Fosil yakıtlar, siz çöp kutusuna girin.
Yeni geliştirilen nanomalzeme, mevcut yöntemlere göre deniz suyundan hidrojeni çok daha ucuz ve verimli şekilde çıkarabilir ve en sürdürülebilir enerji kaynaklarından birini ortaya çıkarma konusunda bize başka bir yol sunabilir.
Sudan hidrojen üretmek için aşırı pahalı olmayan ve çok enerji gerektirmeyen bir yöntem bulmak, fosil yakıtlara olan bağımlılığımızı önemli oranda azaltabilir.
Central Florida Üniversitesi’ndeki takım, yeni çıkarma yönteminin özellikle kendi eyaletlerine çok uygun olduğunu, çünkü hem güneş ışığının hem de deniz suyunun bol miktarda bulunduğunu söylüyor; bu iki doğal element, bütün işlemi hallediyor.
On yıldır bu teknoloji türü üzerinde çalışan baş araştırmacı Yang Yang, “Sadece laboratuvardaki saf suyu değil, gerçek suyu da bölmek için yeni bir pencere açtık. Bu yöntem deniz suyunda gerçekten iyi sonuç veriyor.”
Arabanıza bir hidrojen yakıt hücresi koyarsanız, tek atık ürün su olur. Üstelik su, yeniden hidrojen ve oksijene dönüştürülebilir; bu, gerçekten sürdürülebilir, temiz ve çevre dostu olan bir güç sağlama yöntemidir.
Ancak sudan veya başka bir kaynaktan, hem daha fazla enerji tüketmeyen hem de önlediğinden fazla karbon oluşturmayan şekilde hidrojen üretmek mümkün değildi. Bu durum, dünya çapındaki bilim insanı takımlarının çözmeye çalıştığı bir bulmacaydı.
Ayrıca bilim insanları daha önce deniz suyundan hidrojen elde etmeyi araştırmışlardı; bu yapılabiliyordu fakat fazla miktarda elektrik tüketiyordu. Özellikle okyanuslardaki suyun kalitesi ve suyun içinde bulunan tuz, bu işlemi zorlaştırıyordu.
Yang ve takımı, bu araştırma için bir fotokatalizör görevi gören yeni bir nanomalzeme geliştirdiler. Malzemenin yüzeyine yüzeyine vurduğu zaman, kimyasal bir tepkime tetikleniyor ve sudan hidrojen gazı üretiliyor.
Buradaki önemli nokta, nanomalzemenin diğer malzemelerden daha geniş bir ışık tayfını yakalaması ve bu sayede daha fazla Güneş enerjisi kullanabilmesi. Malzeme ayrıca denizsuyundaki sert koşullara dayanması için özel olarak tasarlanmış.

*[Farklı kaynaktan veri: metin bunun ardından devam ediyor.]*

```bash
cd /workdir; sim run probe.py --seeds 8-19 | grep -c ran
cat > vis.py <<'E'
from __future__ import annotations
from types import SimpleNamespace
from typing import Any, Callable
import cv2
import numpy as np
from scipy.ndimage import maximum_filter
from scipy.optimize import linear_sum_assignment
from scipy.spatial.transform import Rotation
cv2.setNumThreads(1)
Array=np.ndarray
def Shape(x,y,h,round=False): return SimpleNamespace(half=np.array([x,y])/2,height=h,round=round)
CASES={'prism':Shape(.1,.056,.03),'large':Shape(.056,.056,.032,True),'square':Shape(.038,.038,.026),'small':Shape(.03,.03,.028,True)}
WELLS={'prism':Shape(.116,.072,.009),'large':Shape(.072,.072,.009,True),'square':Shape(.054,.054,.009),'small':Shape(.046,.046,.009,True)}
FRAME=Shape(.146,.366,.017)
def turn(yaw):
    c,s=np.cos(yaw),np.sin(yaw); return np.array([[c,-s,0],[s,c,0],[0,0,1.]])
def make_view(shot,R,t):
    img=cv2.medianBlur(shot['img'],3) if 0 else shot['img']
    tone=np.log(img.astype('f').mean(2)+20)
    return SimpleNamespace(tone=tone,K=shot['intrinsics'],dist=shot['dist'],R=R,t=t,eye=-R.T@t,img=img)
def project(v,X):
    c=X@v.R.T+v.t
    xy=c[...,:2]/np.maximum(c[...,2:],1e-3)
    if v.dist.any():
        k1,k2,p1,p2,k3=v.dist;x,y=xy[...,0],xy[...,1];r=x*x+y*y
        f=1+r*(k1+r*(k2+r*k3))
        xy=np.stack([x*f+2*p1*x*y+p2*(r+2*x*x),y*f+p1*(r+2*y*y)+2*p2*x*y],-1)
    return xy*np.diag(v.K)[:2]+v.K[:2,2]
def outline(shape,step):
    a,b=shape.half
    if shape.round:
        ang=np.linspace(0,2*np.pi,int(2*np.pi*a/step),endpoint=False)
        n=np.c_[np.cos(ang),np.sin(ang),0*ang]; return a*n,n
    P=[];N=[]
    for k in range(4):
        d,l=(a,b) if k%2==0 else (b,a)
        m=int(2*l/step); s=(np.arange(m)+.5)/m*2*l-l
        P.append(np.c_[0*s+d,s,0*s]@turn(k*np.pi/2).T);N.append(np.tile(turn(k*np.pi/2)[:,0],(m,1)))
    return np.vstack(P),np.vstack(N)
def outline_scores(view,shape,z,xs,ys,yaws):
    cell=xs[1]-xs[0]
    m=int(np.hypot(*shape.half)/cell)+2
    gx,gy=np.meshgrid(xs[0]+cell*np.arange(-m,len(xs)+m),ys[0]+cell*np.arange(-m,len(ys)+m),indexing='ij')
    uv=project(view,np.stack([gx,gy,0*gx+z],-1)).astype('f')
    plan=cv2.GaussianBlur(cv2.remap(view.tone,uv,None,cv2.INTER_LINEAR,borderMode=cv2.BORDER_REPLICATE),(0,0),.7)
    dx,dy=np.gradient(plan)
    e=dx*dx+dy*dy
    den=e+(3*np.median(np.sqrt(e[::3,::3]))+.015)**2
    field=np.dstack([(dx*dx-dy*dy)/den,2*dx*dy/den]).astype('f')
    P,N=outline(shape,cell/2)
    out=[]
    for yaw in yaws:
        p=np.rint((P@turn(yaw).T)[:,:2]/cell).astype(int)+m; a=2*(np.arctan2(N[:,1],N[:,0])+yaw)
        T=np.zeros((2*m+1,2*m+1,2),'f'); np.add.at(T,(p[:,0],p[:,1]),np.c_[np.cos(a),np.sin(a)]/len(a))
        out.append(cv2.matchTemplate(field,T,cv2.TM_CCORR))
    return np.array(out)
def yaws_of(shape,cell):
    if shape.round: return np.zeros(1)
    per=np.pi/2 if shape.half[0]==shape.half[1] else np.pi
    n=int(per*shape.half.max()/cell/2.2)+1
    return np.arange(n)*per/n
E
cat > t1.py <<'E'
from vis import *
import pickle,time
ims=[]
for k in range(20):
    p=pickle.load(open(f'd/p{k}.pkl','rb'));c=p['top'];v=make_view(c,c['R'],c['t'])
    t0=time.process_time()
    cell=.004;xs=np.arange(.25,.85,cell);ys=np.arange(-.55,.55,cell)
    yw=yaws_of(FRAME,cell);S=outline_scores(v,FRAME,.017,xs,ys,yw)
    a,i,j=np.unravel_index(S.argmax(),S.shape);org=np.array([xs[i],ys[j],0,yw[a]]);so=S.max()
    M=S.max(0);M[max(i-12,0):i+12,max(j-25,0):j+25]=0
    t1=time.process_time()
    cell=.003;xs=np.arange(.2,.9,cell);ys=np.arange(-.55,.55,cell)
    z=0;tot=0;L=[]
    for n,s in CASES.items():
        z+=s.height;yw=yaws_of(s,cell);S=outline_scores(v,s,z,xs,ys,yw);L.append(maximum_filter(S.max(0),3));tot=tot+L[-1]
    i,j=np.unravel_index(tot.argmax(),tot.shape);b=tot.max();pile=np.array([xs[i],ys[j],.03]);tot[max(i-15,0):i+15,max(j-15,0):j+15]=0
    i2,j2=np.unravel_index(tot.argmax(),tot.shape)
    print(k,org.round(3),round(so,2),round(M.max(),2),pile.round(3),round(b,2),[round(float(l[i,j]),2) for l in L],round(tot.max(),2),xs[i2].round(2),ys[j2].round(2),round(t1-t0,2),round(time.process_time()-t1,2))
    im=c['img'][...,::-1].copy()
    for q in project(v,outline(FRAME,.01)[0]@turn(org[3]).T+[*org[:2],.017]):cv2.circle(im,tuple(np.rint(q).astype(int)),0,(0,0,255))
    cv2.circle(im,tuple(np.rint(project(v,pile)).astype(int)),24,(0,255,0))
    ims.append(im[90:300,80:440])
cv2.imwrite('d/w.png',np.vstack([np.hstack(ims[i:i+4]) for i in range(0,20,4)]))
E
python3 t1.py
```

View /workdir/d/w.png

Melez malzeme, en yaygın fotokatalizör olan titanyum dioksite dayanıyor fakat malzemenin üzerine, molibdenyum disülfit adı verilen bir bileşenle kaplanan mikroskobik nano oyuklar işlenmiş.
Hidrojeni çok daha verimli şekilde, makul bir maliyette çıkaran sihirli formül bu. Araştırmacılar, mevcut fotokatalizörlere göre bunun en az iki kat daha verimli olduğunu söylüyorlar.
Bu teknolojinin hâlâ gitmesi gereken uzun bir yol var. Gelecekte gücümüzü hidrojenden alacaksak, bu teknolojinin büyütülmesi ve ticarileştirilmesi gerekiyor. Ancak araştırmacıların yürüttüğü ilk testler umut verici sonuçlar gösteriyor.
Güneş panellerindeki elektriği kullanmak yerine doğrudan güneş ışığını kullanmak da, elektriği pillerde depolamaya gerek olmadığı anlamına geliyor. Hidrojen gazını depolamak ve nakletmek daha kolay.
“Geleneksel malzemeye göre ışıktan çok daha fazla güneş enerjisi çekebiliriz. Sonuçta eğer bu ticari hale getirelecekse, Florida’nın ekonomisi için iyi olacak.”